How does it affect me as a SAHD?
Well, I'm really glad you asked that. I consider myself to be a fairly intelligent person, and that makes me able to see the error of my ways. It also makes me able to help my kids as they grow up. I can teach them how to live life without regrets. At least not the type of regret that I have. I can teach them to go for things, to put themselves out there. I can teach them that it's okay to be afraid, but not to let that fear paralyze you.

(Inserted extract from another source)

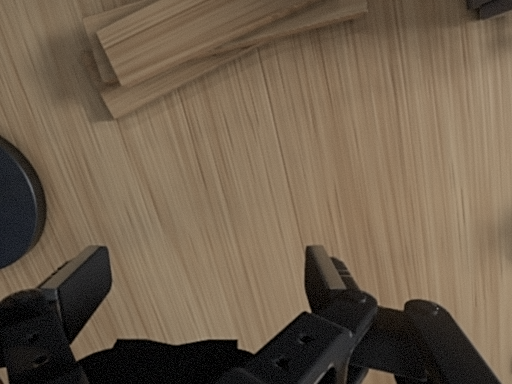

I can also teach them that It's never too late to fix old regrets. I can do that by finding a way to get back into school and finish the degree that I have always dreamed of having. If I can show them it will go a lot father than just telling them. That is one of my new goals in life. To get my college degree so that I can tell my kids that it's never too late to chase your dreams.
Life can change in an instant.
A lot of this thankfulness and regret thinking has been brought on by the recent holiday. However, a lot has been brought on by an article in Sports Illustrated that I read recently. In the November 29, 2010 issue there is an article about a young lady that really touched me. I put a link to it here in case you wanted to check it out. It was written by Chris Ballard about Jill Costello, a coxswain for the Cal crew team. I really know nothing about crew other than they row a boat. So, next to nothing. Well this young lady eventually passed away from lung cancer even though she had never smoked in her life. It started with some abdominal discomfort and then just got worse from there.  "Jill had gone from being a carefree college student to being told she probably had nine months to live." Well reading this just made me really realize even more fully that we are here for such a short time, and it can be taken from us in an instant. It made me go back to the issue of regret. I don't want to be told tomorrow that I have nine months to live and know that I never gave my full effort to accomplishing the things I've always wanted to in life. More importantly, I want my kids to not have any real regrets. I want them to live life without fear of regret. I want them to be happy and know that they always gave their best effort at what they are trying to do.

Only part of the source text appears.